O Brasil que ama o futebol festeja a queda de Ricardo Teixeira, mas os maus hábitos não morrem fácil
17 de março de 2012 | 19h 15
Hilário Franco Júnior
A mitologia grega, na sua sabedoria metafórica para falar das grandes questões humanas, criou deuses, heróis e monstros memoráveis. Um destes é Medusa, figura perigosa com garras de javali, cabelos de serpentes, mãos de bronze e asas de ouro. A lembrança mitológica vem a propósito da recente demissão de Ricardo Teixeira da presidência da CBF. O Brasil que trabalha honestamente e ama o futebol comemora o fato, mas não tenhamos muita ilusão: o poder da cabeça da Medusa está em petrificar quem a olha (talvez por isso Teixeira tenha se mantido 23 anos à frente da CBF) mesmo depois de decapitada, diz o mito. É o que confirma o sucessor de Teixeira ao assumir o cargo: "Não se trata de uma nova gestão, mas de um novo presidente".
TASSO MARCELO/AE
Marin, o sucessor de Teixeira: ‘Não se trata de uma nova gestão, mas de um novo presidente'
Também não se deve ingenuamente festejar a decapitação da Medusa porque o mito explica que, se ela é mortal, tem duas irmãs imortais: qualquer analogia com a Conmebol e a Fifa não será mera coincidência.
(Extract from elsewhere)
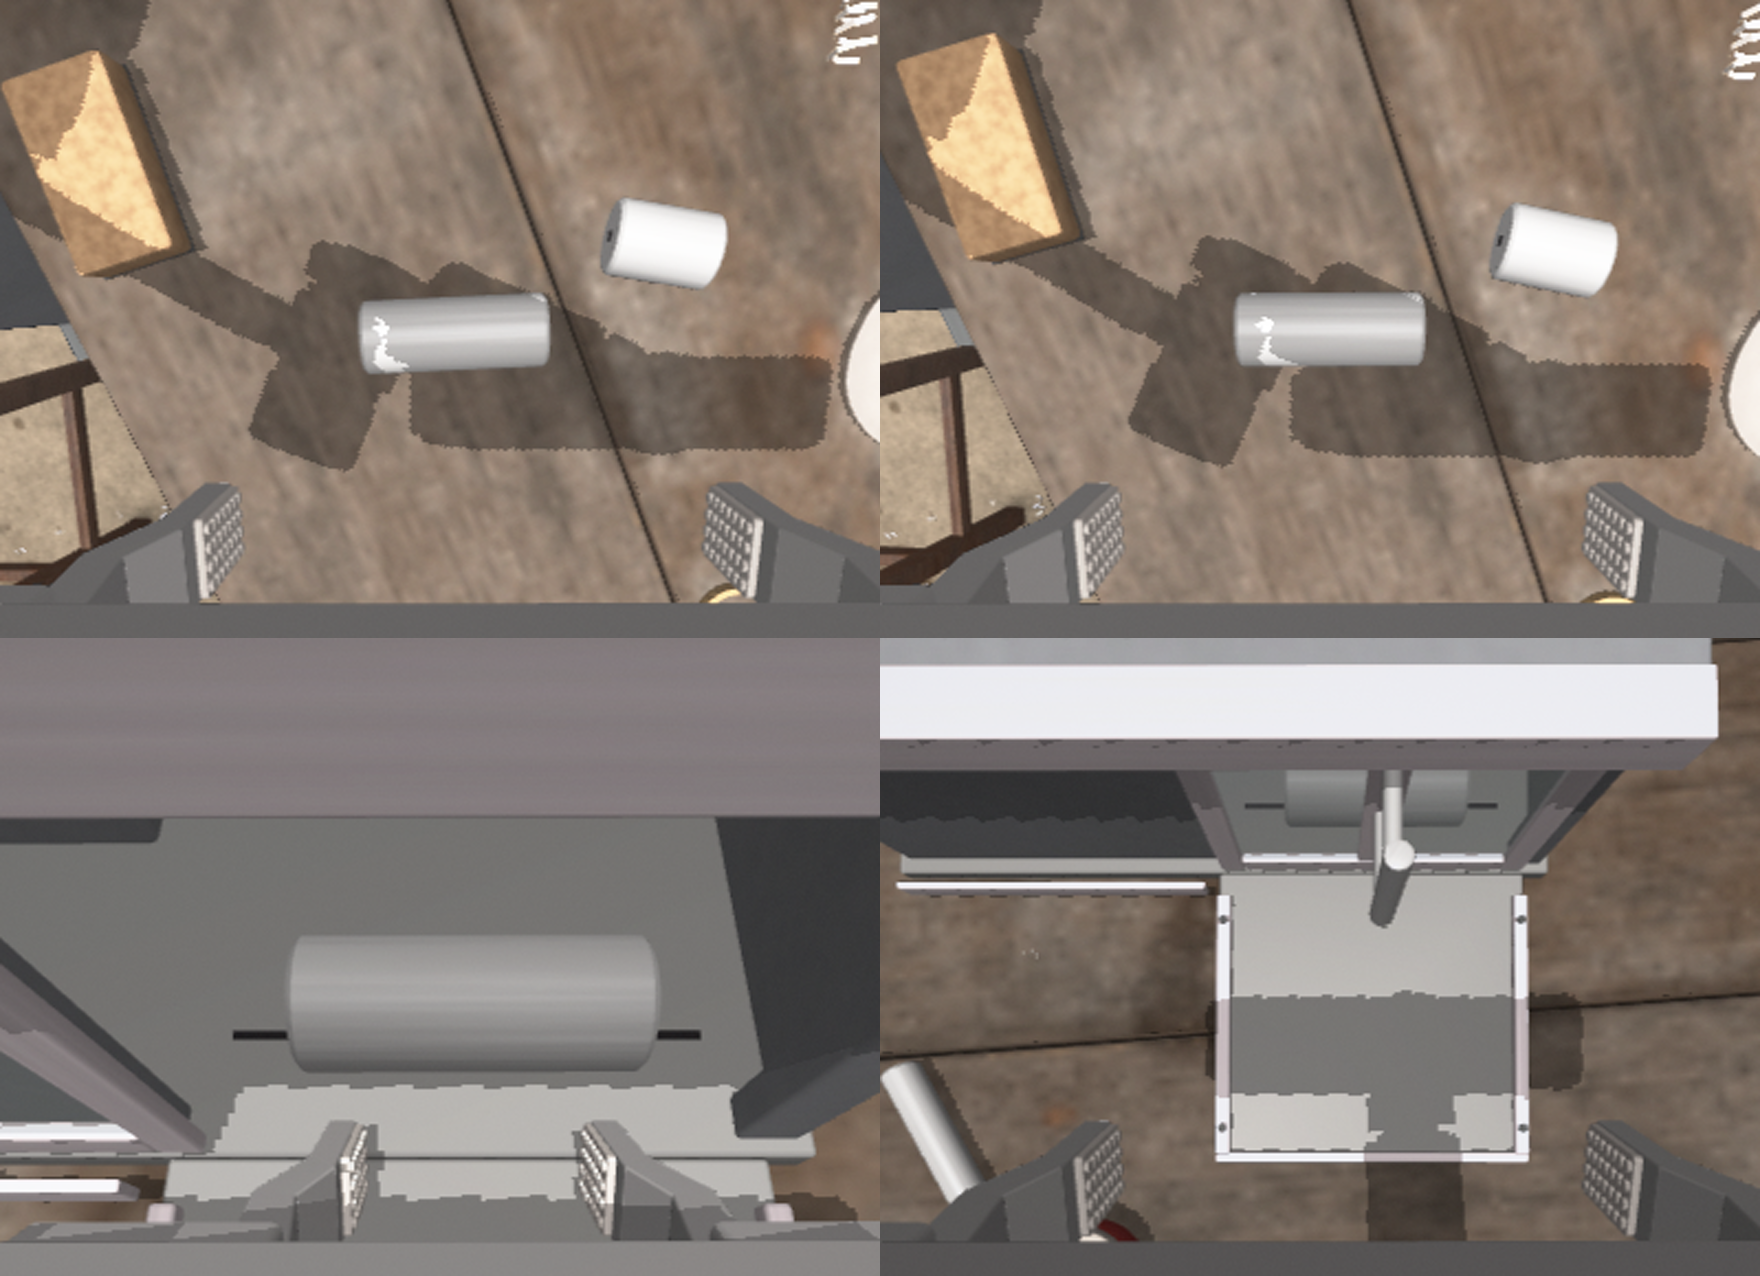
Como se sabe, os interesses de família são convergentes. Não é casual que também sejam suspeitos de corrupção o paraguaio Nicolas Leoz, presidente da Conmebol há 26 anos, e o suíço Joseph Blatter, presidente da Fifa há 14. Corrupção não só de dinheiro, porque depois desse a coisa que mais apreciam os cartolas é o prestígio: conta-se que Leoz queria ser agraciado com o título de sir pela rainha da Inglaterra para votar a favor desse país como sede do Mundial de 2018. Decididamente, longos mandatos estimulam maus hábitos tanto no futebol quanto na política.
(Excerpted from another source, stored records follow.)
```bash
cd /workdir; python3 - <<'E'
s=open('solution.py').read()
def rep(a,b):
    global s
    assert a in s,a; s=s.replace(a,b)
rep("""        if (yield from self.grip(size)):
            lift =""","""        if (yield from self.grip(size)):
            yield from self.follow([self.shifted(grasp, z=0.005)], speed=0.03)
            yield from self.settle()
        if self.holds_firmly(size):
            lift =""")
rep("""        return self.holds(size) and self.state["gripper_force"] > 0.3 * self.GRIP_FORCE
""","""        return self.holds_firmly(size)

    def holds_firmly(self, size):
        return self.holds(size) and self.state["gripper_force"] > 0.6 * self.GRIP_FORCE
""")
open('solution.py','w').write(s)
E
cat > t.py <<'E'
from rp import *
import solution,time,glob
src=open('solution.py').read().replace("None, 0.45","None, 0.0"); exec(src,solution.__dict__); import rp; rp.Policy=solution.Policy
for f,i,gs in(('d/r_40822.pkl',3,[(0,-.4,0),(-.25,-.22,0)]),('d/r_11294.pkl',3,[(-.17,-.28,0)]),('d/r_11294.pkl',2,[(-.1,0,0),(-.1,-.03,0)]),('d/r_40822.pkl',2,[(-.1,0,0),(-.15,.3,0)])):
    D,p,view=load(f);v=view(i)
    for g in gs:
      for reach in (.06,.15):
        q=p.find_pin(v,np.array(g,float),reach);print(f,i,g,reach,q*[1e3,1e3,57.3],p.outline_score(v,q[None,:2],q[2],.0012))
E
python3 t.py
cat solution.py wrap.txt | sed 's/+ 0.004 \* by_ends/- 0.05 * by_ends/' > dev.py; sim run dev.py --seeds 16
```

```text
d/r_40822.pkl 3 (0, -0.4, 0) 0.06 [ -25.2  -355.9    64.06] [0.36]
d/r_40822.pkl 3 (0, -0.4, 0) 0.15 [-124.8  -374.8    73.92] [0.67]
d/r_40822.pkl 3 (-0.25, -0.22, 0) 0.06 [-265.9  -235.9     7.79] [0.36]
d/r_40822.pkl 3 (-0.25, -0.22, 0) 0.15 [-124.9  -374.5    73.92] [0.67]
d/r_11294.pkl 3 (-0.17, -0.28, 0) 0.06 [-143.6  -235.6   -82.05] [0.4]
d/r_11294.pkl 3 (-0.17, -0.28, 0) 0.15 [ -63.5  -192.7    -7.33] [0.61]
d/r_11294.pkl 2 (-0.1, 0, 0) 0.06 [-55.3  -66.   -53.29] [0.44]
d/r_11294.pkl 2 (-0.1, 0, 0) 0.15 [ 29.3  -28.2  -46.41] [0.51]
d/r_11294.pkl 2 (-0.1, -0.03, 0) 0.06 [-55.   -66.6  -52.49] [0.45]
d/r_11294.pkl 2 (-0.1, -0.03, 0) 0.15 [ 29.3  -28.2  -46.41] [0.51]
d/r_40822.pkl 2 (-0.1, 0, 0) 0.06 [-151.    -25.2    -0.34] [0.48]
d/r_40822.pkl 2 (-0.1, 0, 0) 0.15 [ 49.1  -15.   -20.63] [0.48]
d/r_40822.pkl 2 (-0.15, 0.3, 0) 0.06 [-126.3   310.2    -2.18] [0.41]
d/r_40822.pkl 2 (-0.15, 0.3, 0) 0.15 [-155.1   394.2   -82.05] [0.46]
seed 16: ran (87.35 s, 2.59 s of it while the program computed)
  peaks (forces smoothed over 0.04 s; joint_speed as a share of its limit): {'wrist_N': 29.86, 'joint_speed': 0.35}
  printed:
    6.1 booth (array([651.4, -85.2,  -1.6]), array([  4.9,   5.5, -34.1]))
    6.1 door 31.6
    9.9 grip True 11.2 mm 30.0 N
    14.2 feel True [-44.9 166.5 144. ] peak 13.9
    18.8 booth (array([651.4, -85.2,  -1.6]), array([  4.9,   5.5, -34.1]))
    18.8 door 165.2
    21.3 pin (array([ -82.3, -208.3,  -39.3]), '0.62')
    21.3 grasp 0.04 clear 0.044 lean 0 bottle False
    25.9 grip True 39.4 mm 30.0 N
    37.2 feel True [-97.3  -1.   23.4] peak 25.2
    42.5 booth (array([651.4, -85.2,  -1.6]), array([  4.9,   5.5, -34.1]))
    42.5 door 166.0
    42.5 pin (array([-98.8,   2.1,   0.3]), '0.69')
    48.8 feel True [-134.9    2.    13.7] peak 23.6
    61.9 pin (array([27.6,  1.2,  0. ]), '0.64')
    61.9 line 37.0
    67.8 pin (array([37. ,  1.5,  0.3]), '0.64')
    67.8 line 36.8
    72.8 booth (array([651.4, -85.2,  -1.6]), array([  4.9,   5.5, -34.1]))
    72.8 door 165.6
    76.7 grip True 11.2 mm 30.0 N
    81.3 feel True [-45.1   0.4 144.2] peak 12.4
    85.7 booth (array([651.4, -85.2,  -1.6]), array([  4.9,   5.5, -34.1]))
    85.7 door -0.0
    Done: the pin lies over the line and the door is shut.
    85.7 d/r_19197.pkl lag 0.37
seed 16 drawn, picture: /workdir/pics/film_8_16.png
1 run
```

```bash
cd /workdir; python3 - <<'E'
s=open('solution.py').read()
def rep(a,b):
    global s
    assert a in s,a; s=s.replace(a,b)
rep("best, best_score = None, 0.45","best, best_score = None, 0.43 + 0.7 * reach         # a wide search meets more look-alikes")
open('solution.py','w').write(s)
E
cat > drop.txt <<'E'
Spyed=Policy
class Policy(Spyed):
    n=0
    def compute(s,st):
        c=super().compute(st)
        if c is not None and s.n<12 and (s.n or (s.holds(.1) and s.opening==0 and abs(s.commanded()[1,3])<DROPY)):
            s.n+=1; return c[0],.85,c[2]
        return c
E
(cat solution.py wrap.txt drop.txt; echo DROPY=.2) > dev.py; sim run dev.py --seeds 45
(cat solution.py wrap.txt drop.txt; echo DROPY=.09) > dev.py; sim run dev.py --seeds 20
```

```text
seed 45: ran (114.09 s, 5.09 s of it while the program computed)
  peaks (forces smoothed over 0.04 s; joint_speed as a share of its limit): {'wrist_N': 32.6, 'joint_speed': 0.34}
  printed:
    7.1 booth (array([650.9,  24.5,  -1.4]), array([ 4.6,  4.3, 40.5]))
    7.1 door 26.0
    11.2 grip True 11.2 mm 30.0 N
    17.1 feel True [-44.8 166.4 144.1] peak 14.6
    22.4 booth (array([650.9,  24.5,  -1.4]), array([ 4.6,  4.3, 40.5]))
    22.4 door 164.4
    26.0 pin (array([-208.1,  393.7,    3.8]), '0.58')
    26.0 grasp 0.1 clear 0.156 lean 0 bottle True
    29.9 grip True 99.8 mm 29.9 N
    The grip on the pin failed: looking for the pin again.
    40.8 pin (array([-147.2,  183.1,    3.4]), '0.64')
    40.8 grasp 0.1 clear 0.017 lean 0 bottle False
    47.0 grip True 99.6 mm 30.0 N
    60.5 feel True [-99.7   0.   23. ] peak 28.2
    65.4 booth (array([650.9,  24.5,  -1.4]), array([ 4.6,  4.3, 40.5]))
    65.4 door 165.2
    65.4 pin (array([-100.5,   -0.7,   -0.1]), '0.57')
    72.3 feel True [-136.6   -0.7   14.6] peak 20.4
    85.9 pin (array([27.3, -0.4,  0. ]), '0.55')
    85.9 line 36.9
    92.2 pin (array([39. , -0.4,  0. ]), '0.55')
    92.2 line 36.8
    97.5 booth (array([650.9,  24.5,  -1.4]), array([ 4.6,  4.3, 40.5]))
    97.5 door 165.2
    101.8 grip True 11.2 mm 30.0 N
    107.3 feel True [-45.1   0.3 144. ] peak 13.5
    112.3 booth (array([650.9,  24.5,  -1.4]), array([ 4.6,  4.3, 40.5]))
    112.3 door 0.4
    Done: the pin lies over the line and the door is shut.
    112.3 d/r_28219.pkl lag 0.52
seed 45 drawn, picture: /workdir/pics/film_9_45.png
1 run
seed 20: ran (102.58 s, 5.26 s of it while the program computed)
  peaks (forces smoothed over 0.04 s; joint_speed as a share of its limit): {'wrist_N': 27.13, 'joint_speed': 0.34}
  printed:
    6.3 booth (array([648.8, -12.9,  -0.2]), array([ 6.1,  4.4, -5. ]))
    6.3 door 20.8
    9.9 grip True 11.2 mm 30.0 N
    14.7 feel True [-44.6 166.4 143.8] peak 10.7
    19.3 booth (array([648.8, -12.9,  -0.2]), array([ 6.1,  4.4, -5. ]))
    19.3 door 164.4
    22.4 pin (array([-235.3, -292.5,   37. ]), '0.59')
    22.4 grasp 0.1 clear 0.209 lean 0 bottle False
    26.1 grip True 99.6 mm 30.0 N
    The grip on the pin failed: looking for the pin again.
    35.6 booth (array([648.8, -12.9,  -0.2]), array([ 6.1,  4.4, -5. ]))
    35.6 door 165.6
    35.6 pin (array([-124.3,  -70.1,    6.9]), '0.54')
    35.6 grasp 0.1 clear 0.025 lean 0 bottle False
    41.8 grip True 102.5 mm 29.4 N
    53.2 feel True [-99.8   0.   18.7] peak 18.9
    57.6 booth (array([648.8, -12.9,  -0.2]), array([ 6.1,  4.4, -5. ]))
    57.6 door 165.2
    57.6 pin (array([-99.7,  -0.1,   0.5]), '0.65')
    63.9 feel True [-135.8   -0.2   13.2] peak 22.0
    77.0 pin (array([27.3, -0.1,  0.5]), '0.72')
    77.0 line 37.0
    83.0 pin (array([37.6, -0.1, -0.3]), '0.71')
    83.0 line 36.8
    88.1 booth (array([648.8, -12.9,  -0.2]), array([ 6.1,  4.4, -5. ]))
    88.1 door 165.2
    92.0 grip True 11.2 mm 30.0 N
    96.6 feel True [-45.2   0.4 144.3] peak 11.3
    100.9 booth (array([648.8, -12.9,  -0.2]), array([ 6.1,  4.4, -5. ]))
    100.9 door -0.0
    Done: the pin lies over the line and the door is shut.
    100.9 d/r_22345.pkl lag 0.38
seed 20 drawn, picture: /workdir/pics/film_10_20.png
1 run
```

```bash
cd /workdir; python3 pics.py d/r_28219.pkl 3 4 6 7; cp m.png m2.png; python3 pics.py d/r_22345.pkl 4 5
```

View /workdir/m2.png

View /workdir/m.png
Entre esses hábitos está certa privatização das instituições - não é fortuito que o criador do atual sistema político-financeiro da Fifa tenha sido João Havelange, mentor de Blatter (seu ex-colaborador e sucessor) e Teixeira (seu ex-genro). Este, aliás, sabidamente era candidato (palavra que, por ironia, deriva de candidus, "puro", "inocente", "transparente") à sucessão de Blatter em 2015. E para o posto vago na CBF o candidato (ainda ironicamente) seria Andrés Sanchez, que enquanto presidente do Corinthians ganhou um estádio novinho em folha, construído com dinheiro público, graças à rejeição do Morumbi como sede da Copa por parte de Teixeira - que tinha visto seu projeto de impor um apadrinhado como presidente do Clube dos 13 arruinado pela oposição encabeçada pelo São Paulo F. C.
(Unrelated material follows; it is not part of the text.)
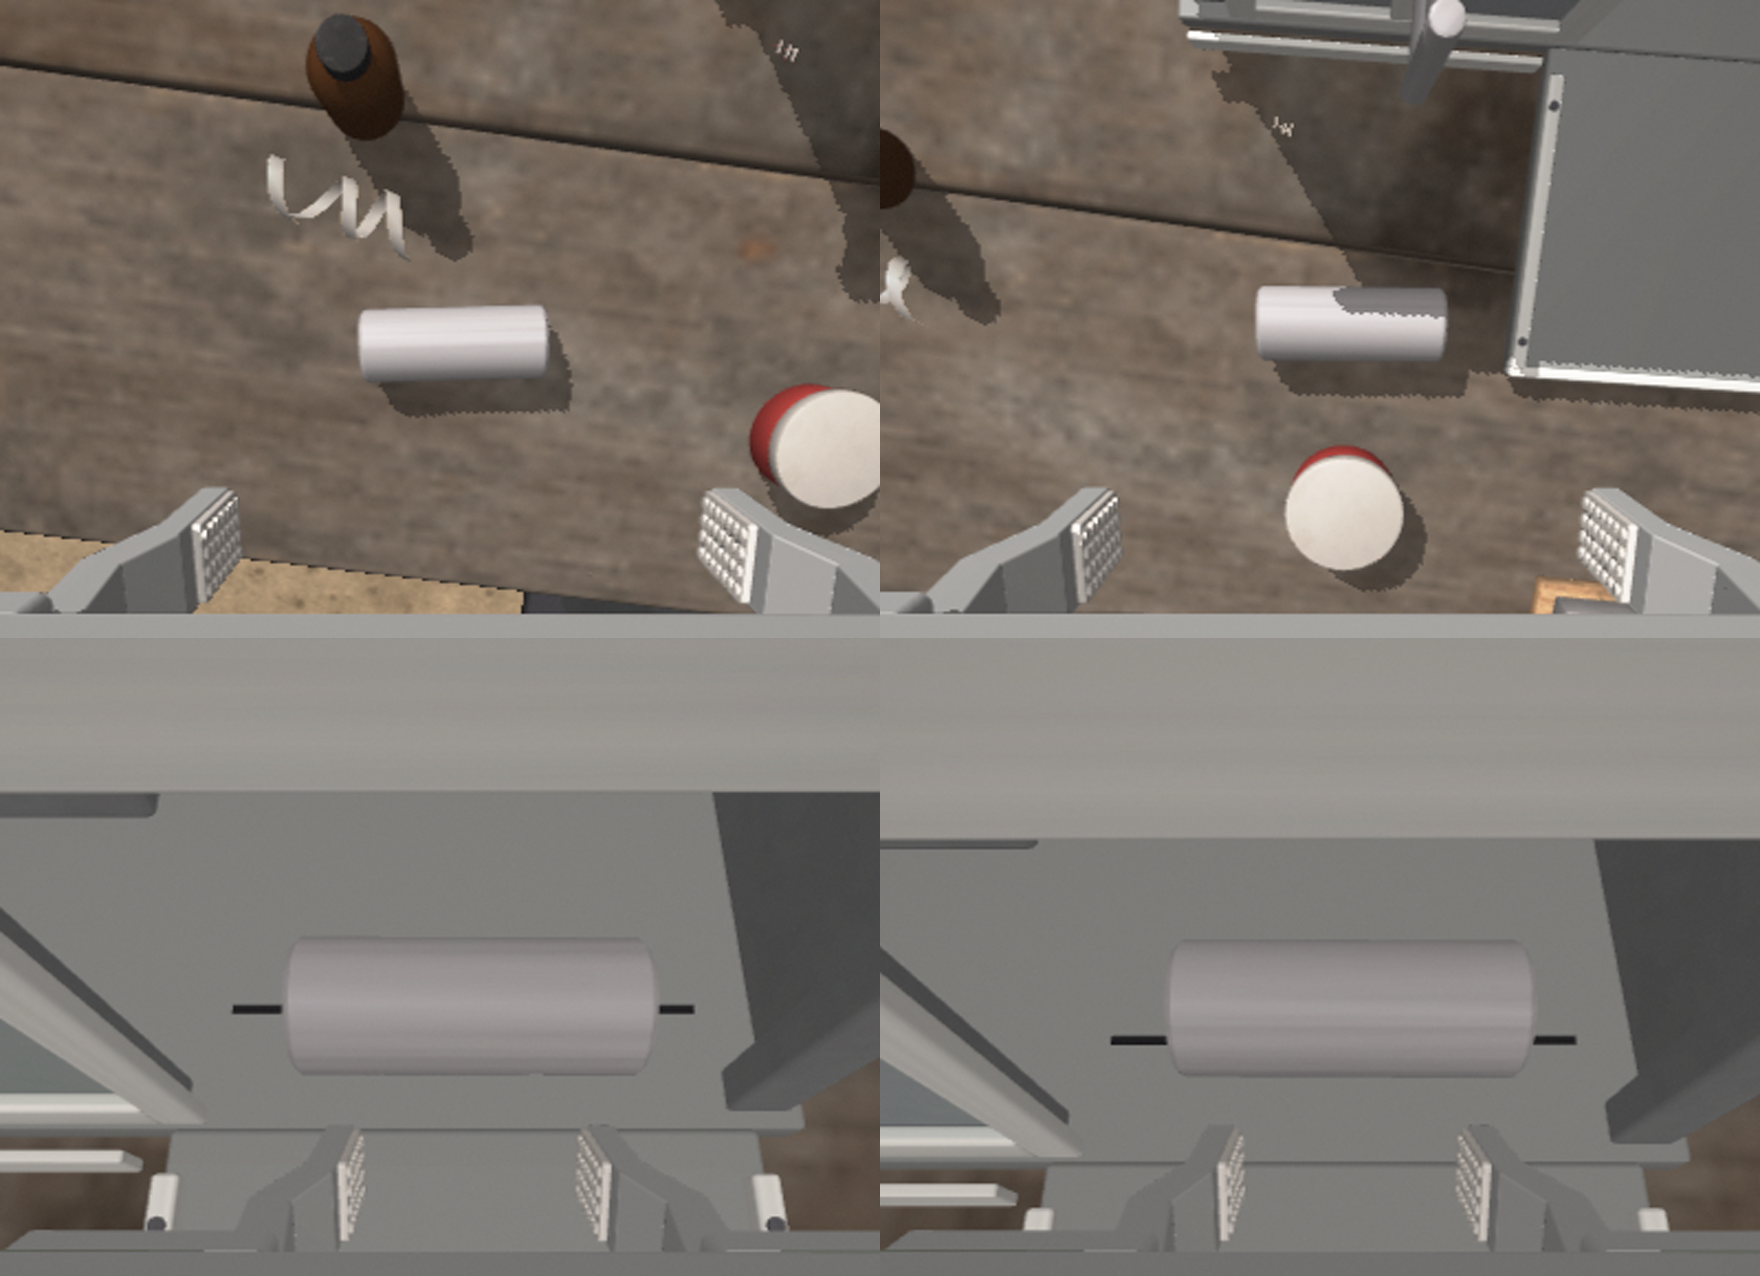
Todavia, o quadro parece ter tonalidades ainda mais mafiosas. O aperfeiçoamento do "sistema Fifa" levou à descoberta de outro filão: promover as Copas do Mundo em países cujo controle das contas públicas não é, digamos, rígido. África do Sul (2010), Brasil (2014), Rússia (2018), Catar (2022) são oportunidades de ouro para grandes negócios. Desde que, evidentemente, os sócios locais aceitem "jogar o jogo". E o Brasil, em função de uma história política e uma tradição cultural que ninguém desconhece, revelou-se ao olhar apurado da Fifa um campo magnífico. Como os estádios seriam de forma geral construídos ou reformados com dinheiro público, que no Brasil não é de ninguém, ou é dos mais rápidos, bilhões estariam navegando entre ministérios, secretarias de Estado, empreiteiras. Quem perceberia, ou se importaria, com algumas migalhas (na escala total do evento) cedidas pela escolha de determinadas sedes ou de certos patrocinadores e empreiteiros?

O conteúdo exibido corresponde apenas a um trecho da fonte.